WWII (1943-46)

“Kamikaze Warfare” — A Personal Diary

Memory from: Seaman 2nd class Peter C. Koski

Setting the Scene

On April 11, 1945, the KIDD was struck by a kamikaze while on radar picket duty off the eastern coast of Okinawa. Without a doubt, this is the most memorable event in the ship's history for members of her World War II crew. The entries below, from the diary of Seaman 2nd class Peter C. Koski, give a firsthand look at the horror of kamikaze warfare.

The Recollection

April 11, 1945 GQ at 0530; secured 0715. GQ again. It is 0930. Now secured at 1200. GQ 1400. They are really after us this time. They are coming in from both sides. I can hear port 40mm firing. We have been hit by a suicide plane. He came in from our starboard side and was headed straight for our bridge, but turned and hit us in the forward fireroom. He went through the side and one boiler. His bomb went through the port shell and exploded. I was knocked out and blown about ten feet from my gun. How long I was out I do not know; but when I came to, I was standing, looking down at a boy who had his head blown off. All of the guys on the gun next to ours were blown to pieces. Three men on our gun were hurt pretty bad. The ship is really a mess. Bodies are everywhere. I do not know how many are dead yet, but there are plenty. Wounded men are dying. Nothing can be done for them, and nobody knows how! Our doctor is hit and is very bad. Boy, I am really worried: four more planes just came in at us. We all thought that it was the end for the rest of us. Our guns were in local. But we got two of them, and the BLACK got another. One plane dropped a bomb off our starboard bow about twenty feet. We just took on a doctor from the HALE. He is doing a fine job. If only our Doc had not gotten it, he could have saved a lot of boys. We are taking on a lot of water and may have to go over the side. Yet it is beginning to get dark. Japs are all around us dropping flares. Our group is under a very heavy air attack.

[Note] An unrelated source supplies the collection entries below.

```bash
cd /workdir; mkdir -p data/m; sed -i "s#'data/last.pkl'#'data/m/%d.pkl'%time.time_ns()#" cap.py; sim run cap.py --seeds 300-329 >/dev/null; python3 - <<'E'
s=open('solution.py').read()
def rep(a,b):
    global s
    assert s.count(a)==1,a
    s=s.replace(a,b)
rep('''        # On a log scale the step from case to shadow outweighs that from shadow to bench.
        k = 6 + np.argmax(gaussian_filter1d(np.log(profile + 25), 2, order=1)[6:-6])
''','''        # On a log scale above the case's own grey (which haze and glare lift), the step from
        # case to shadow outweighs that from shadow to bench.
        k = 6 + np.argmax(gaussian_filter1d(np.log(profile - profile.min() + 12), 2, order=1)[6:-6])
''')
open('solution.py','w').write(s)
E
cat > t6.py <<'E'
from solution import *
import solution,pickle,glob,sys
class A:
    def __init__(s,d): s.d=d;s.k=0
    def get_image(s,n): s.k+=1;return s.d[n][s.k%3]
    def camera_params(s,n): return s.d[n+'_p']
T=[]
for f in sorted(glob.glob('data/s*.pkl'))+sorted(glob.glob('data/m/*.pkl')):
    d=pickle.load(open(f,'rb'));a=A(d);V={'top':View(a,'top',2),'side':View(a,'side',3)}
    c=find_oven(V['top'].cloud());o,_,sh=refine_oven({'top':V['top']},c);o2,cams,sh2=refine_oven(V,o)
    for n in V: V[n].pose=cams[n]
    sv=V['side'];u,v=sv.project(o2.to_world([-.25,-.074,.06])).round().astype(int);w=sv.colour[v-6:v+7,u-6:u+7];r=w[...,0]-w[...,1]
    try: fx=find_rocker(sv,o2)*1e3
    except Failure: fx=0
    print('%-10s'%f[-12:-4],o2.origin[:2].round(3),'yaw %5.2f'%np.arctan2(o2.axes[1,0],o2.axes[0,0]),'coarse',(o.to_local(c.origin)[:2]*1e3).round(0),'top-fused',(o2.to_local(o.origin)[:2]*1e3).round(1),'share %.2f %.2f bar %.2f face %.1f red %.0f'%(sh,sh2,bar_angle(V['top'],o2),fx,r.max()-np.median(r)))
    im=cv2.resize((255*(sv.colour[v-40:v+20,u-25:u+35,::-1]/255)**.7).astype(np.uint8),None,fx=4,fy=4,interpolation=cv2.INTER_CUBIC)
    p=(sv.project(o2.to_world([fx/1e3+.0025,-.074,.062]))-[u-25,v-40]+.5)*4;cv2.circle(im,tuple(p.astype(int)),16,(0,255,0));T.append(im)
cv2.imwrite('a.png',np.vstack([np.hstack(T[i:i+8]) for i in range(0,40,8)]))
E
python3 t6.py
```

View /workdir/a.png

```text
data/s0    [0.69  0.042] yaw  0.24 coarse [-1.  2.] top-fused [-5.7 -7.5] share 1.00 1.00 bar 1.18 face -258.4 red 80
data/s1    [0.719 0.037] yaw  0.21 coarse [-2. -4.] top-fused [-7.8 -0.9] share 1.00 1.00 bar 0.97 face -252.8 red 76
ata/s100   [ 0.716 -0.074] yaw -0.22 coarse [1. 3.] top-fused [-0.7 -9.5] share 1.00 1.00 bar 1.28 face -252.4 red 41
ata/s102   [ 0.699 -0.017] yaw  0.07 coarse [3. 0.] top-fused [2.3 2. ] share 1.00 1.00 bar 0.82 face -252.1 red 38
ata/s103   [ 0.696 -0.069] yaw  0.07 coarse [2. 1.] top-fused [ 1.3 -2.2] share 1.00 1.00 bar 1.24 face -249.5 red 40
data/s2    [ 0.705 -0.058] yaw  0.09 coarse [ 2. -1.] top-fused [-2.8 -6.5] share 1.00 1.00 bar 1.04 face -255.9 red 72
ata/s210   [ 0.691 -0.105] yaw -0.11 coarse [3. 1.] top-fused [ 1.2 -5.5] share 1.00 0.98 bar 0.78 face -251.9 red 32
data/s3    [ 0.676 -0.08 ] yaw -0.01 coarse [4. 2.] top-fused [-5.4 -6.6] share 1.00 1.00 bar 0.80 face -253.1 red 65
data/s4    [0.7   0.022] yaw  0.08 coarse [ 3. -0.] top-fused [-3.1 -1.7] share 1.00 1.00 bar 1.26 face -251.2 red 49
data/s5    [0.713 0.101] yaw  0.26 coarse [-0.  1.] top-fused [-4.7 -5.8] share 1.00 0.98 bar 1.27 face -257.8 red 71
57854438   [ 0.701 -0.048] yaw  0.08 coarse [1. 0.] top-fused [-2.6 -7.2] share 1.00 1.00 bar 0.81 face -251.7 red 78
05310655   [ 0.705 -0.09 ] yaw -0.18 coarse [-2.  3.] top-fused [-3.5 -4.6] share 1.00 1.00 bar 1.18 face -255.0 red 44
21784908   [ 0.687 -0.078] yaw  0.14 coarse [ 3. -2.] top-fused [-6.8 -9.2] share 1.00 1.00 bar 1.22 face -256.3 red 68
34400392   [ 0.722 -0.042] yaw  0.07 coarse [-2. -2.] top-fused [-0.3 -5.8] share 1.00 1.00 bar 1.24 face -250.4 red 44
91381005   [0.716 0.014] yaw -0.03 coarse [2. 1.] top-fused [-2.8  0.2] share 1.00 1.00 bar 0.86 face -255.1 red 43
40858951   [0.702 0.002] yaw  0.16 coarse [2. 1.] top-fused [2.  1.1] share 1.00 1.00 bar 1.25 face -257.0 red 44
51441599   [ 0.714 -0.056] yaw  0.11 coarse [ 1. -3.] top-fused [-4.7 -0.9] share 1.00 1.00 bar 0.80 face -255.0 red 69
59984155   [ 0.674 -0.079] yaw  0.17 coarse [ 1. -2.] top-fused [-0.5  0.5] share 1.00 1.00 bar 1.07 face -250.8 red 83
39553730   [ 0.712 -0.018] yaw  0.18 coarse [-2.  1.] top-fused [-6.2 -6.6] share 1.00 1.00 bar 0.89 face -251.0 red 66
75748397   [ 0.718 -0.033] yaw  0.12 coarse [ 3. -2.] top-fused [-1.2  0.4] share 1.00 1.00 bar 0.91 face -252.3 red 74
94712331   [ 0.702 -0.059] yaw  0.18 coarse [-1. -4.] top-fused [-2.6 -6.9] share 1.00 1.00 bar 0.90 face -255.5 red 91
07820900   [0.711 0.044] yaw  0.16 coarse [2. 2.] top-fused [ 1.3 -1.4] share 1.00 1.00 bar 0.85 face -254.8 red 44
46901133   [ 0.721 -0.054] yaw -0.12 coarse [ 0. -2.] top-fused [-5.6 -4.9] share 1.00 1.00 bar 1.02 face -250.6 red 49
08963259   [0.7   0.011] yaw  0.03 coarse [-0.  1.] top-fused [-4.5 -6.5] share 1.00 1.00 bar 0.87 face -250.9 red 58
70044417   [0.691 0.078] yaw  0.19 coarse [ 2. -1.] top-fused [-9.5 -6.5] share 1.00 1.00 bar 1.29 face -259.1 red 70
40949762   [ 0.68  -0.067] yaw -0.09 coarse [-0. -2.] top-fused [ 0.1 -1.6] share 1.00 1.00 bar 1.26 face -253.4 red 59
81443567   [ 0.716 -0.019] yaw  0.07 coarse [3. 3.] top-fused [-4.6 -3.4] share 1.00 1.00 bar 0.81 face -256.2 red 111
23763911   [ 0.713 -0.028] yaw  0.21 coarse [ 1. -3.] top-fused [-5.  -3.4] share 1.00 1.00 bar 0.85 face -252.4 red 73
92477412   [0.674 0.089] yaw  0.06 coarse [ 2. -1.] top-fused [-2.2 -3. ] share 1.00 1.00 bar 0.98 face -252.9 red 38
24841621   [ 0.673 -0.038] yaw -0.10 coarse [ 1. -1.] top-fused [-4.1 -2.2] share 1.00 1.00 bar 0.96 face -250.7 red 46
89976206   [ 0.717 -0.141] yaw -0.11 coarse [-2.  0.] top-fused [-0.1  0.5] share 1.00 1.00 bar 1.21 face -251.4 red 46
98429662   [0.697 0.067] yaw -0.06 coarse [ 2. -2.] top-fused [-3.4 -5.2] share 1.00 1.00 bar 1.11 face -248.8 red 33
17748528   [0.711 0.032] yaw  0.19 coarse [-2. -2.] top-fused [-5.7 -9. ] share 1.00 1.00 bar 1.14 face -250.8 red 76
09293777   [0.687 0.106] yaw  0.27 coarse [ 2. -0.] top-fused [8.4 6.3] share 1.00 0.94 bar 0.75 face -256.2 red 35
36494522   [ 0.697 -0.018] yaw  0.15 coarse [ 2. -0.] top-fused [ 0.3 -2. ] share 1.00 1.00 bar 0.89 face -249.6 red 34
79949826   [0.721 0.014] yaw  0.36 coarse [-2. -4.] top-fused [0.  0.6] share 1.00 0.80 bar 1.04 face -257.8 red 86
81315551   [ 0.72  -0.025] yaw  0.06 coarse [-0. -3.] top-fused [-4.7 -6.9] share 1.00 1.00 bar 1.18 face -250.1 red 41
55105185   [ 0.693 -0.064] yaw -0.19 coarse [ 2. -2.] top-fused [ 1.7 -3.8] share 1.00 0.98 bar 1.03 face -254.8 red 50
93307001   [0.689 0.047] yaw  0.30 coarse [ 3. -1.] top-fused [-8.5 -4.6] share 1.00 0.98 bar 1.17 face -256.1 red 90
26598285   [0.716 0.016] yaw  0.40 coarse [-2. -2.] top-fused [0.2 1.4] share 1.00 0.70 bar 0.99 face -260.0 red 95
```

The HALE is escorting us! It is 2100 now. The Japs have given up trying to get us. We can make 27 knots now if necessary. Three Jap planes were shot down by our group today, but we lost one can [destroyer] and sustained damage to seven others! I have prayed really hard today, and I thank “God” with all my heart for my life! April 12, 1945 No GQ this morning! Thirty-eight good men were killed yesterday, and fifty-six wounded. There are still five men down in the fireroom that we cannot get out because the fireroom is flooded with oil and water. Editor’s Note: This was Peter’s last entry. His diary was made available to the museum by his wife, Mrs. Roberta Koski, in 1995. Mrs. Koski recalls: “After the ship was hit, Kenny took command [Lt. Richard “Dick” Kenny]. He had to get the crew back to their guns. Pete was stunned, but he remembered Kenny’s kindness to the sailors and how he got the crew together to defend the ship again. He talked often of the bag detail, and the shock of it all. He slept in a hammock on deck while the ship limped into port. When the ship was coming in, they had no radio and did not know that FDR [President Franklin D. Roosevelt] had died. When they saw the flags at half mast, he thought it was for the KIDD and could not understand why at first.”